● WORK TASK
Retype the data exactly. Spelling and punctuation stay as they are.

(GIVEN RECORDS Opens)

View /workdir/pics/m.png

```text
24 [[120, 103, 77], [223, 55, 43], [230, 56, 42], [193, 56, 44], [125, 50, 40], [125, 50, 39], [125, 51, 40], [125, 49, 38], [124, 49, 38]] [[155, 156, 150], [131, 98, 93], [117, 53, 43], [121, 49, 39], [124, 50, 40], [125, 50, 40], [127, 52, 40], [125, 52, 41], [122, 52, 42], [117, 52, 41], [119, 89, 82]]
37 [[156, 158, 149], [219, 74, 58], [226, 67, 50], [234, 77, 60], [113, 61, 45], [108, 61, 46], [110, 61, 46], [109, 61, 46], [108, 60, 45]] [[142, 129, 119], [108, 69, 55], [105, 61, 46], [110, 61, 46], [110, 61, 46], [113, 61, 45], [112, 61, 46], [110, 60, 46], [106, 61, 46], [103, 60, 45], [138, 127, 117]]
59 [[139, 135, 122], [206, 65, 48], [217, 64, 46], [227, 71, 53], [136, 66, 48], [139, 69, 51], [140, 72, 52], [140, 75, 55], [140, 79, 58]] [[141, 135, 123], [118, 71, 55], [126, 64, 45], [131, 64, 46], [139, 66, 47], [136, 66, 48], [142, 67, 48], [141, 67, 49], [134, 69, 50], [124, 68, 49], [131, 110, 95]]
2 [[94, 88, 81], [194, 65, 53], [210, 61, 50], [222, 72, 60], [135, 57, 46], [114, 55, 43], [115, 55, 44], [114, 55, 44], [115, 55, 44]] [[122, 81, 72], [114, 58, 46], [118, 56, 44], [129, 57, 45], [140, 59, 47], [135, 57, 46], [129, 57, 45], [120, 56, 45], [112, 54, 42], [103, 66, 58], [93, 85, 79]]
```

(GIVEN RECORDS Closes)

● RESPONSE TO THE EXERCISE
View /workdir/pics/m.png

```text
24 [[120, 103, 77], [223, 55, 43], [230, 56, 42], [193, 56, 44], [125, 50, 40], [125, 50, 39], [125, 51, 40], [125, 49, 38], [124, 49, 38]] [[155, 156, 150], [131, 98, 93], [117, 53, 43], [121, 49, 39], [124, 50, 40], [125, 50, 40], [127, 52, 40], [125, 52, 41], [122, 52, 42], [117, 52, 41], [119, 89, 82]]
37 [[156, 158, 149], [219, 74, 58], [226, 67, 50], [234, 77, 60], [113, 61, 45], [108, 61, 46], [110, 61, 46], [109, 61, 46], [108, 60, 45]] [[142, 129, 119], [108, 69, 55], [105, 61, 46], [110, 61, 46], [110, 61, 46], [113, 61, 45], [112, 61, 46], [110, 60, 46], [106, 61, 46], [103, 60, 45], [138, 127, 117]]
59 [[139, 135, 122], [206, 65, 48], [217, 64, 46], [227, 71, 53], [136, 66, 48], [139, 69, 51], [140, 72, 52], [140, 75, 55], [140, 79, 58]] [[141, 135, 123], [118, 71, 55], [126, 64, 45], [131, 64, 46], [139, 66, 47], [136, 66, 48], [142, 67, 48], [141, 67, 49], [134, 69, 50], [124, 68, 49], [131, 110, 95]]
2 [[94, 88, 81], [194, 65, 53], [210, 61, 50], [222, 72, 60], [135, 57, 46], [114, 55, 43], [115, 55, 44], [114, 55, 44], [115, 55, 44]] [[122, 81, 72], [114, 58, 46], [118, 56, 44], [129, 57, 45], [140, 59, 47], [135, 57, 46], [129, 57, 45], [120, 56, 45], [112, 54, 42], [103, 66, 58], [93, 85, 79]]
```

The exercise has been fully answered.